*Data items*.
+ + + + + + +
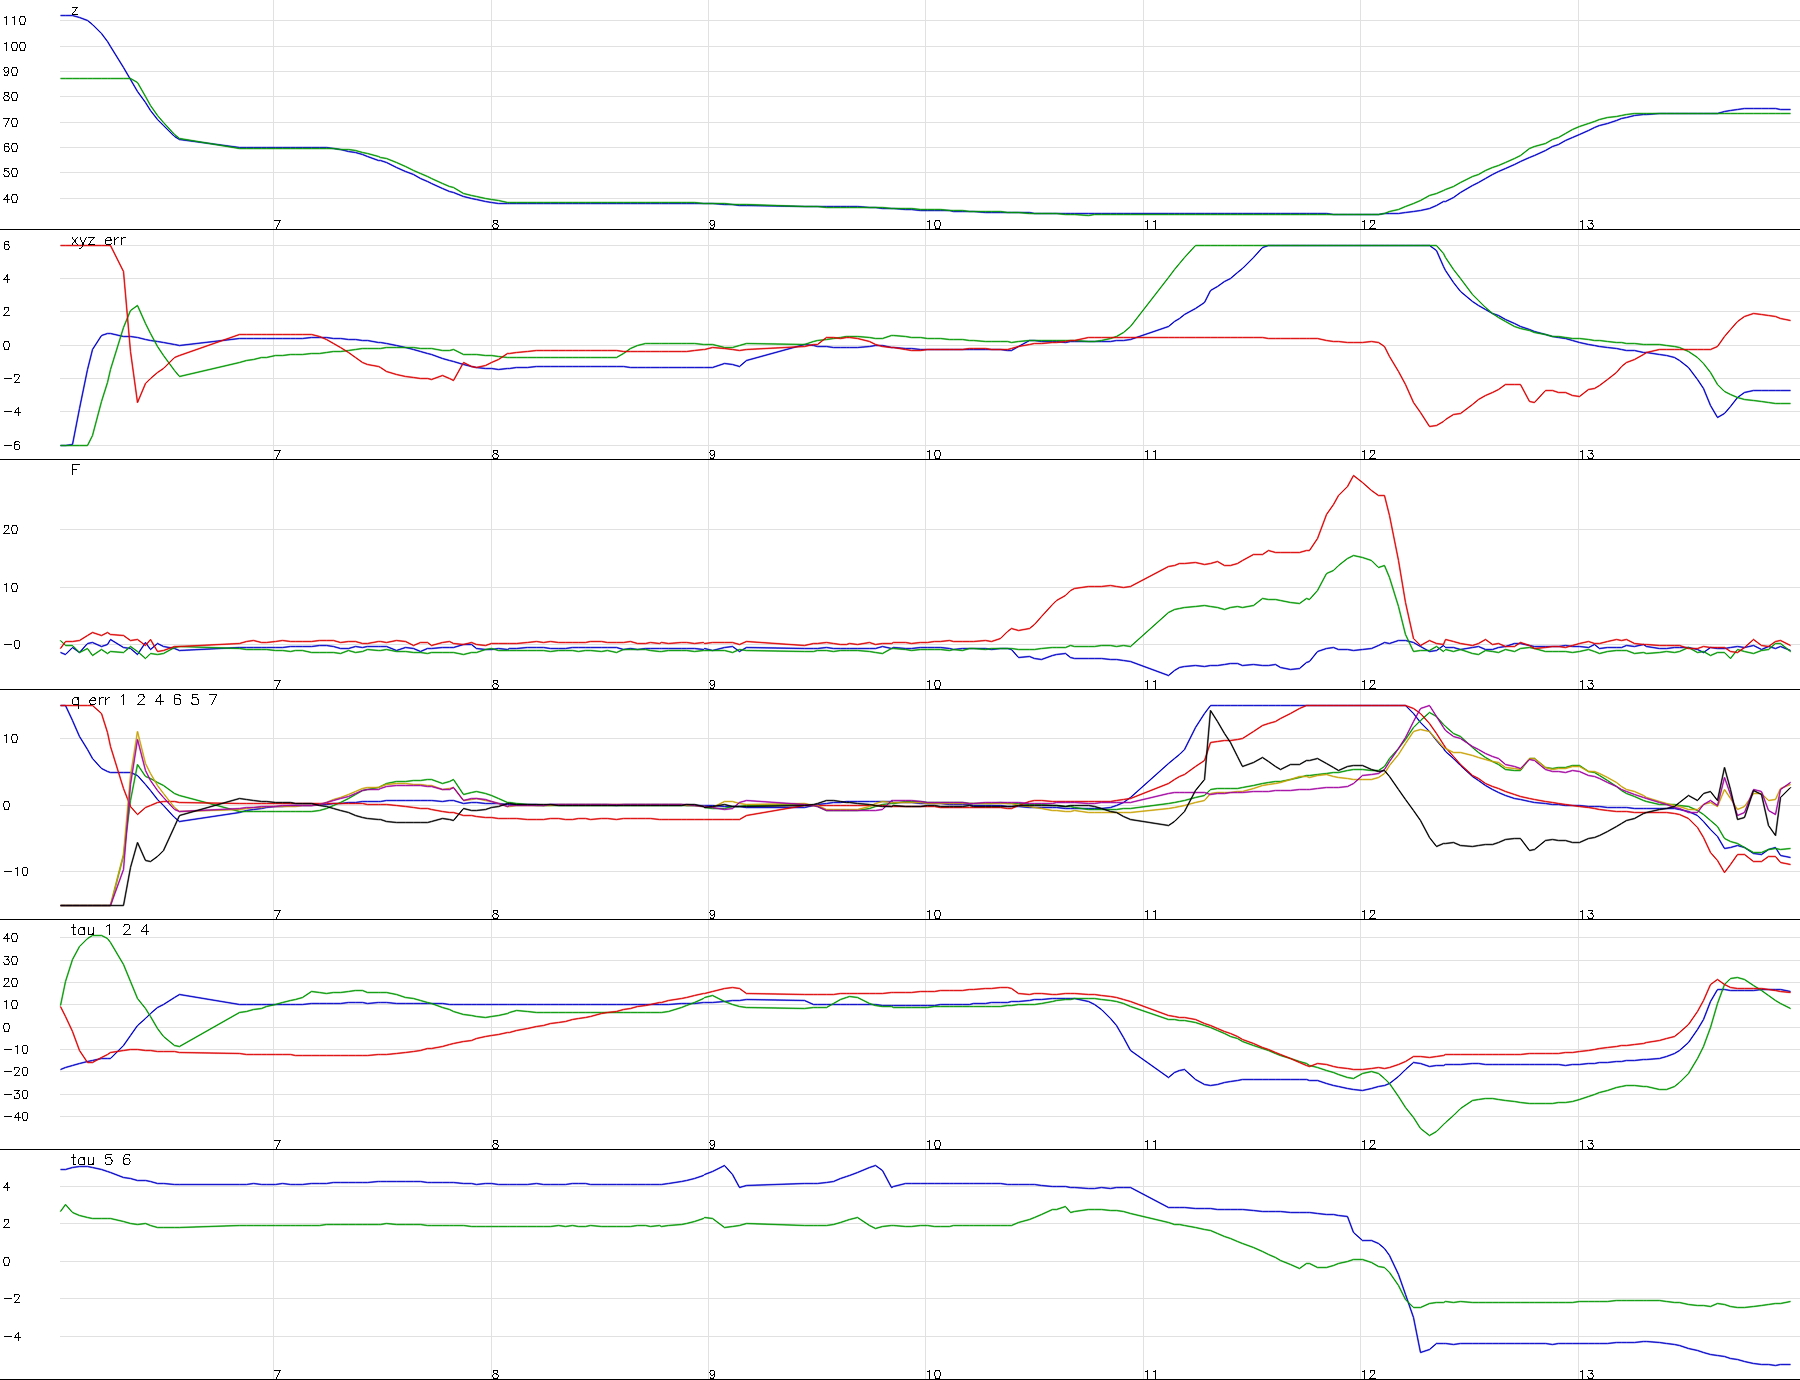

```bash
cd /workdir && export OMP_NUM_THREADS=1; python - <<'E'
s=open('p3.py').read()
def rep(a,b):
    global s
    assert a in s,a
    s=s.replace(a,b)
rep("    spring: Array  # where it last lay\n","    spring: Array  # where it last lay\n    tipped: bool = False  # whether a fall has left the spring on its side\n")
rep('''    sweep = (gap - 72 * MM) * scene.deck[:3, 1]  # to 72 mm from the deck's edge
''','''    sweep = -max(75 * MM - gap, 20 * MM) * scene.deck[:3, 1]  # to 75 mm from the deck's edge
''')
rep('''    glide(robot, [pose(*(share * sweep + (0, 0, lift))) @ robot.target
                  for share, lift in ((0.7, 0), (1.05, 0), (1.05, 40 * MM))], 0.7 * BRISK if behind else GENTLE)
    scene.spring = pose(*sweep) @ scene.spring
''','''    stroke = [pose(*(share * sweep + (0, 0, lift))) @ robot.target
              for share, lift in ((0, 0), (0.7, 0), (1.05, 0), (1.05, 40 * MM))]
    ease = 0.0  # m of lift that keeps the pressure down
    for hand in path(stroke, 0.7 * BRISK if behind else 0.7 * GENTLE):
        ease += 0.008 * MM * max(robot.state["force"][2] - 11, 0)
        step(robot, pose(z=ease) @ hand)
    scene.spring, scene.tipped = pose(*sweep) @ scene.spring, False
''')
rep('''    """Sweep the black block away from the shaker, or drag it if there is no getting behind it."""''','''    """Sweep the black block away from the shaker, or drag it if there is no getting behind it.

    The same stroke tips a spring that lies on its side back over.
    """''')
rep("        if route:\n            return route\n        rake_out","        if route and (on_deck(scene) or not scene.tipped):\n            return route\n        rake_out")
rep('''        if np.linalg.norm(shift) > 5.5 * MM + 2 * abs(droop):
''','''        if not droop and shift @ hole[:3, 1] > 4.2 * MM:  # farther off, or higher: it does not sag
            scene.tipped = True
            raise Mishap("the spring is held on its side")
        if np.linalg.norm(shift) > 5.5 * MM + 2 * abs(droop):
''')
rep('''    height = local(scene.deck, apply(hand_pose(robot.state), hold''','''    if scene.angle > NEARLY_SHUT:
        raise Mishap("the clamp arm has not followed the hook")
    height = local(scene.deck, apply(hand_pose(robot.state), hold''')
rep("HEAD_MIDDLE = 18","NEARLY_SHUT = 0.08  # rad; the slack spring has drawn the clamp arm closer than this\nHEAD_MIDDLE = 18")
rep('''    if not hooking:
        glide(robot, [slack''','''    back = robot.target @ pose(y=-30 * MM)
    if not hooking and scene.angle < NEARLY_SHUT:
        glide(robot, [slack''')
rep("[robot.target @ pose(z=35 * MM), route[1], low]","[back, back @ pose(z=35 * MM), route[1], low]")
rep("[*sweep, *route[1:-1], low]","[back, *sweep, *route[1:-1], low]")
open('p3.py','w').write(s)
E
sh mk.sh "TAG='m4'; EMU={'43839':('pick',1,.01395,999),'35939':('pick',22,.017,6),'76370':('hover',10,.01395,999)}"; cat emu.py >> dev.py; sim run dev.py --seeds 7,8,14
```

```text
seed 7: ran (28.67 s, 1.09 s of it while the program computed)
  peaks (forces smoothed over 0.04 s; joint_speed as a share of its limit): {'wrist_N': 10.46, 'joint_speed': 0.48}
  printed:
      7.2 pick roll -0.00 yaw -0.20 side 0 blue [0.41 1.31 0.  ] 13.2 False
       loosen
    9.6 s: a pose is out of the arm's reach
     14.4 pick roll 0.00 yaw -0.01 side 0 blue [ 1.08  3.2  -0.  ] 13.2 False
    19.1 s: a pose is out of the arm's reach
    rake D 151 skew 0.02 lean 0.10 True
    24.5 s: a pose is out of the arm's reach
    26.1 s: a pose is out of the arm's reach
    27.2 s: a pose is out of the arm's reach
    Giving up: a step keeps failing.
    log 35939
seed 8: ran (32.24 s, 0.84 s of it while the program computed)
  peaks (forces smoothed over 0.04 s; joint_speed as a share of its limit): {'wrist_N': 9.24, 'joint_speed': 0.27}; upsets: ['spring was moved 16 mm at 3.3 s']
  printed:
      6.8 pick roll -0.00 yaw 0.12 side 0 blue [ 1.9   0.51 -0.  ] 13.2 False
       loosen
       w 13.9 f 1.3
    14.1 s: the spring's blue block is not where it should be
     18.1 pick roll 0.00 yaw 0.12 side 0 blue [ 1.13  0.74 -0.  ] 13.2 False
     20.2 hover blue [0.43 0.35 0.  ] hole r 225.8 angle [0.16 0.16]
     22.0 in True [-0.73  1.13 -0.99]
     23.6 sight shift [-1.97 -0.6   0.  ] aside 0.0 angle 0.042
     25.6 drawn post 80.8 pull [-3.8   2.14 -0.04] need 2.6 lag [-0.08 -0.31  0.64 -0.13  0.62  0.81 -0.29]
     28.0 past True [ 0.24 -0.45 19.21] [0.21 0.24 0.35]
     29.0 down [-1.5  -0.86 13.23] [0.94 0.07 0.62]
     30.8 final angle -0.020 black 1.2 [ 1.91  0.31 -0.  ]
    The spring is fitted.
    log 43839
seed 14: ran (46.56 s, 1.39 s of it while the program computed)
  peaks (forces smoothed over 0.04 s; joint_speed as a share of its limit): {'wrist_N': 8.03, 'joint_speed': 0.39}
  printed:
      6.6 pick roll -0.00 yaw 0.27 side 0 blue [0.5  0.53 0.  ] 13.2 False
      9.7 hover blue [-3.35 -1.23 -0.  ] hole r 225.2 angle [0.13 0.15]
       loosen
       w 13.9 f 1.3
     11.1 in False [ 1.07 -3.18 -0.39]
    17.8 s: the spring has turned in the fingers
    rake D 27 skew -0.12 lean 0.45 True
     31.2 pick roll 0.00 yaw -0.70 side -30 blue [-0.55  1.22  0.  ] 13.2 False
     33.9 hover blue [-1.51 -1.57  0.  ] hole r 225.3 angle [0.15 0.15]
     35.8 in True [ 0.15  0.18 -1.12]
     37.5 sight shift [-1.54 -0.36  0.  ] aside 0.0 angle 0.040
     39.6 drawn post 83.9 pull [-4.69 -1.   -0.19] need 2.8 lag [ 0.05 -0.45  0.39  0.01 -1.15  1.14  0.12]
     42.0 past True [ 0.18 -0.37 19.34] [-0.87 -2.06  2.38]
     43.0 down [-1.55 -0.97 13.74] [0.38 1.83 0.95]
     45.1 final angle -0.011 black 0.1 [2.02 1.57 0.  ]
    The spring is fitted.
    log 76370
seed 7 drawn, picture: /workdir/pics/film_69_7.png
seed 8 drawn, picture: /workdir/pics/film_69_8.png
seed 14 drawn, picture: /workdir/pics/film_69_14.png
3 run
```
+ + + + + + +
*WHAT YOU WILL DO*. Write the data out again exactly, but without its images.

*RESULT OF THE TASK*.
```bash
cd /workdir && export OMP_NUM_THREADS=1; python - <<'E'
s=open('p3.py').read()
def rep(a,b):
    global s
    assert a in s,a
    s=s.replace(a,b)
rep("    spring: Array  # where it last lay\n","    spring: Array  # where it last lay\n    tipped: bool = False  # whether a fall has left the spring on its side\n")
rep('''    sweep = (gap - 72 * MM) * scene.deck[:3, 1]  # to 72 mm from the deck's edge
''','''    sweep = -max(75 * MM - gap, 20 * MM) * scene.deck[:3, 1]  # to 75 mm from the deck's edge
''')
rep('''    glide(robot, [pose(*(share * sweep + (0, 0, lift))) @ robot.target
                  for share, lift in ((0.7, 0), (1.05, 0), (1.05, 40 * MM))], 0.7 * BRISK if behind else GENTLE)
    scene.spring = pose(*sweep) @ scene.spring
''','''    stroke = [pose(*(share * sweep + (0, 0, lift))) @ robot.target
              for share, lift in ((0, 0), (0.7, 0), (1.05, 0), (1.05, 40 * MM))]
    ease = 0.0  # m of lift that keeps the pressure down
    for hand in path(stroke, 0.7 * BRISK if behind else 0.7 * GENTLE):
        ease += 0.008 * MM * max(robot.state["force"][2] - 11, 0)
        step(robot, pose(z=ease) @ hand)
    scene.spring, scene.tipped = pose(*sweep) @ scene.spring, False
''')
rep('''    """Sweep the black block away from the shaker, or drag it if there is no getting behind it."""''','''    """Sweep the black block away from the shaker, or drag it if there is no getting behind it.

    The same stroke tips a spring that lies on its side back over.
    """''')
rep("        if route:\n            return route\n        rake_out","        if route and (on_deck(scene) or not scene.tipped):\n            return route\n        rake_out")
rep('''        if np.linalg.norm(shift) > 5.5 * MM + 2 * abs(droop):
''','''        if not droop and shift @ hole[:3, 1] > 4.2 * MM:  # farther off, or higher: it does not sag
            scene.tipped = True
            raise Mishap("the spring is held on its side")
        if np.linalg.norm(shift) > 5.5 * MM + 2 * abs(droop):
''')
rep('''    height = local(scene.deck, apply(hand_pose(robot.state), hold''','''    if scene.angle > NEARLY_SHUT:
        raise Mishap("the clamp arm has not followed the hook")
    height = local(scene.deck, apply(hand_pose(robot.state), hold''')
rep("HEAD_MIDDLE = 18","NEARLY_SHUT = 0.08  # rad; the slack spring has drawn the clamp arm closer than this\nHEAD_MIDDLE = 18")
rep('''    if not hooking:
        glide(robot, [slack''','''    back = robot.target @ pose(y=-30 * MM)
    if not hooking and scene.angle < NEARLY_SHUT:
        glide(robot, [slack''')
rep("[robot.target @ pose(z=35 * MM), route[1], low]","[back, back @ pose(z=35 * MM), route[1], low]")
rep("[*sweep, *route[1:-1], low]","[back, *sweep, *route[1:-1], low]")
open('p3.py','w').write(s)
E
sh mk.sh "TAG='m4'; EMU={'43839':('pick',1,.01395,999),'35939':('pick',22,.017,6),'76370':('hover',10,.01395,999)}"; cat emu.py >> dev.py; sim run dev.py --seeds 7,8,14
```

```text
seed 7: ran (28.67 s, 1.09 s of it while the program computed)
  peaks (forces smoothed over 0.04 s; joint_speed as a share of its limit): {'wrist_N': 10.46, 'joint_speed': 0.48}
  printed:
      7.2 pick roll -0.00 yaw -0.20 side 0 blue [0.41 1.31 0.  ] 13.2 False
       loosen
    9.6 s: a pose is out of the arm's reach
     14.4 pick roll 0.00 yaw -0.01 side 0 blue [ 1.08  3.2  -0.  ] 13.2 False
    19.1 s: a pose is out of the arm's reach
    rake D 151 skew 0.02 lean 0.10 True
    24.5 s: a pose is out of the arm's reach
    26.1 s: a pose is out of the arm's reach
    27.2 s: a pose is out of the arm's reach
    Giving up: a step keeps failing.
    log 35939
seed 8: ran (32.24 s, 0.84 s of it while the program computed)
  peaks (forces smoothed over 0.04 s; joint_speed as a share of its limit): {'wrist_N': 9.24, 'joint_speed': 0.27}; upsets: ['spring was moved 16 mm at 3.3 s']
  printed:
      6.8 pick roll -0.00 yaw 0.12 side 0 blue [ 1.9   0.51 -0.  ] 13.2 False
       loosen
       w 13.9 f 1.3
    14.1 s: the spring's blue block is not where it should be
     18.1 pick roll 0.00 yaw 0.12 side 0 blue [ 1.13  0.74 -0.  ] 13.2 False
     20.2 hover blue [0.43 0.35 0.  ] hole r 225.8 angle [0.16 0.16]
     22.0 in True [-0.73  1.13 -0.99]
     23.6 sight shift [-1.97 -0.6   0.  ] aside 0.0 angle 0.042
     25.6 drawn post 80.8 pull [-3.8   2.14 -0.04] need 2.6 lag [-0.08 -0.31  0.64 -0.13  0.62  0.81 -0.29]
     28.0 past True [ 0.24 -0.45 19.21] [0.21 0.24 0.35]
     29.0 down [-1.5  -0.86 13.23] [0.94 0.07 0.62]
     30.8 final angle -0.020 black 1.2 [ 1.91  0.31 -0.  ]
    The spring is fitted.
    log 43839
seed 14: ran (46.56 s, 1.39 s of it while the program computed)
  peaks (forces smoothed over 0.04 s; joint_speed as a share of its limit): {'wrist_N': 8.03, 'joint_speed': 0.39}
  printed:
      6.6 pick roll -0.00 yaw 0.27 side 0 blue [0.5  0.53 0.  ] 13.2 False
      9.7 hover blue [-3.35 -1.23 -0.  ] hole r 225.2 angle [0.13 0.15]
       loosen
       w 13.9 f 1.3
     11.1 in False [ 1.07 -3.18 -0.39]
    17.8 s: the spring has turned in the fingers
    rake D 27 skew -0.12 lean 0.45 True
     31.2 pick roll 0.00 yaw -0.70 side -30 blue [-0.55  1.22  0.  ] 13.2 False
     33.9 hover blue [-1.51 -1.57  0.  ] hole r 225.3 angle [0.15 0.15]
     35.8 in True [ 0.15  0.18 -1.12]
     37.5 sight shift [-1.54 -0.36  0.  ] aside 0.0 angle 0.040
     39.6 drawn post 83.9 pull [-4.69 -1.   -0.19] need 2.8 lag [ 0.05 -0.45  0.39  0.01 -1.15  1.14  0.12]
     42.0 past True [ 0.18 -0.37 19.34] [-0.87 -2.06  2.38]
     43.0 down [-1.55 -0.97 13.74] [0.38 1.83 0.95]
     45.1 final angle -0.011 black 0.1 [2.02 1.57 0.  ]
    The spring is fitted.
    log 76370
seed 7 drawn, picture: /workdir/pics/film_69_7.png
seed 8 drawn, picture: /workdir/pics/film_69_8.png
seed 14 drawn, picture: /workdir/pics/film_69_14.png
3 run
```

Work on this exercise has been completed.